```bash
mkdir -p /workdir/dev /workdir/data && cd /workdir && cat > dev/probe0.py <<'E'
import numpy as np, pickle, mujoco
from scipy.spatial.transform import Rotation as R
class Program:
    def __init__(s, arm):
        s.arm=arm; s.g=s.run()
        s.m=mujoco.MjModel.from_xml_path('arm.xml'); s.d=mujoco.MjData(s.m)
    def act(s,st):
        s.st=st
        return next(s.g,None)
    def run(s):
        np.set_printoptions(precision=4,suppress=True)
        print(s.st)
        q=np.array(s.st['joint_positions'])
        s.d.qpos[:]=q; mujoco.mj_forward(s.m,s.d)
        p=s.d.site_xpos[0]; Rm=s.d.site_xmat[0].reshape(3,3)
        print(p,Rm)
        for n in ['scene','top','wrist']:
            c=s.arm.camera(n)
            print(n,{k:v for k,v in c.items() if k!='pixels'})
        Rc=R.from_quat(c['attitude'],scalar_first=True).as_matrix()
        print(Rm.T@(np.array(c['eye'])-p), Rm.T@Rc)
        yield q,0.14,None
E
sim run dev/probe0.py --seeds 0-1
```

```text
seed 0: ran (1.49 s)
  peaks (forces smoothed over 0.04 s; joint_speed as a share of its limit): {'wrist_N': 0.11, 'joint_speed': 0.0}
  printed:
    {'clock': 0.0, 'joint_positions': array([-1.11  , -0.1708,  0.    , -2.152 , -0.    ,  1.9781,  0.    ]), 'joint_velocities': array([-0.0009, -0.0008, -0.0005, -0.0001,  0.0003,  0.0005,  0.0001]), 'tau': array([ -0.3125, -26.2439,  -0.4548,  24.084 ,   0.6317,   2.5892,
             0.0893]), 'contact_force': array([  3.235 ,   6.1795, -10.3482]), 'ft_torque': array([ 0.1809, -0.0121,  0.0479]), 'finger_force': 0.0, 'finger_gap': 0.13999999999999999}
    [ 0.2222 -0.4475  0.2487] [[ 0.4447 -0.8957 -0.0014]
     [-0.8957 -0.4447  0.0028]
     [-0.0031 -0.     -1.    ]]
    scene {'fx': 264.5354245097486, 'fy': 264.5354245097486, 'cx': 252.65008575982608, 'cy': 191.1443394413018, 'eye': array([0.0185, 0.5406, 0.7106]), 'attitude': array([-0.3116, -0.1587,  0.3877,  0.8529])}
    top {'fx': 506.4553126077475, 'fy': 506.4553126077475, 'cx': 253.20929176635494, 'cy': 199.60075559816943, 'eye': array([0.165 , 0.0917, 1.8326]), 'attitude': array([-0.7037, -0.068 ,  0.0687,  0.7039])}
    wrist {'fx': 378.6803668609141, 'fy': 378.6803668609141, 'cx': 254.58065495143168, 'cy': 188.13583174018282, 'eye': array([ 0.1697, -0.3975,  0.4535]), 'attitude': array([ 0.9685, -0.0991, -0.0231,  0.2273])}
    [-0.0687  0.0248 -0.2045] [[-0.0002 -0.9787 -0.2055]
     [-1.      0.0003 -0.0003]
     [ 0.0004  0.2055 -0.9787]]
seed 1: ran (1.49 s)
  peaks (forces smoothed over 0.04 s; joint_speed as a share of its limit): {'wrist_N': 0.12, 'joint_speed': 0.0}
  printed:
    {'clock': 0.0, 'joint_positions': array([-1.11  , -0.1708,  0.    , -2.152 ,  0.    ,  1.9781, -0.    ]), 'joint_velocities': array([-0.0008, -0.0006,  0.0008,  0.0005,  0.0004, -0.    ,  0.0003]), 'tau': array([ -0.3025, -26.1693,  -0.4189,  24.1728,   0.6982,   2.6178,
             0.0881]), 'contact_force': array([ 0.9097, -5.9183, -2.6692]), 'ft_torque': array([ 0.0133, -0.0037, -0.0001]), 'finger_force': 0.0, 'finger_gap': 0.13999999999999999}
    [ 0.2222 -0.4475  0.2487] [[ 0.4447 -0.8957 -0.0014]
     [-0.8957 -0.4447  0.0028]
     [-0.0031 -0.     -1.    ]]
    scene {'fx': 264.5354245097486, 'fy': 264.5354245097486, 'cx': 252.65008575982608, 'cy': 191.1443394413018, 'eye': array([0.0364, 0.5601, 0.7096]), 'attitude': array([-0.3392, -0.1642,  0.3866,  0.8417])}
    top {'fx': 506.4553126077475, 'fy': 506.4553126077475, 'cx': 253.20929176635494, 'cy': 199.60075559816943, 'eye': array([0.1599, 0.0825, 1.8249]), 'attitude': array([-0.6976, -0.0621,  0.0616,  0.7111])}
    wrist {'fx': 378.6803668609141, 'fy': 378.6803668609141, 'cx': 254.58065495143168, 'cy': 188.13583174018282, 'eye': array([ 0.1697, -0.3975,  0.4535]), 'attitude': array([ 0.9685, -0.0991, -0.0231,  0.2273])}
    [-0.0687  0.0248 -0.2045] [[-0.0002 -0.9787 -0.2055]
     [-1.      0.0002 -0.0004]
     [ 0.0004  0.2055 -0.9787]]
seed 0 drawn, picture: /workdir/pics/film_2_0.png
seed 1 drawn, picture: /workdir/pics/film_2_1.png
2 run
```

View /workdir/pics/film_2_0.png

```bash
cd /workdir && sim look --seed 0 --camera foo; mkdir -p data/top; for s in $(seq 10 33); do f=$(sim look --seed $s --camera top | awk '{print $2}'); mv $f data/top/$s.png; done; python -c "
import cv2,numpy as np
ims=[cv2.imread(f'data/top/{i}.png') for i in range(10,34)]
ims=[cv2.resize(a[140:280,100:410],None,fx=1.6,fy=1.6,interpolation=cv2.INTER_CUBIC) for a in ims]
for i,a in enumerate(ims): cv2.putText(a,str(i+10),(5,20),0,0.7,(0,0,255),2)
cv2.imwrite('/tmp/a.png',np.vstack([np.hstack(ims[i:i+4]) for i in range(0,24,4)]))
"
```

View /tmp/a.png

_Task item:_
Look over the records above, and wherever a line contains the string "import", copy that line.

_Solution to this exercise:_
import numpy as np, pickle, mujoco
from scipy.spatial.transform import Rotation as R
import cv2,numpy as np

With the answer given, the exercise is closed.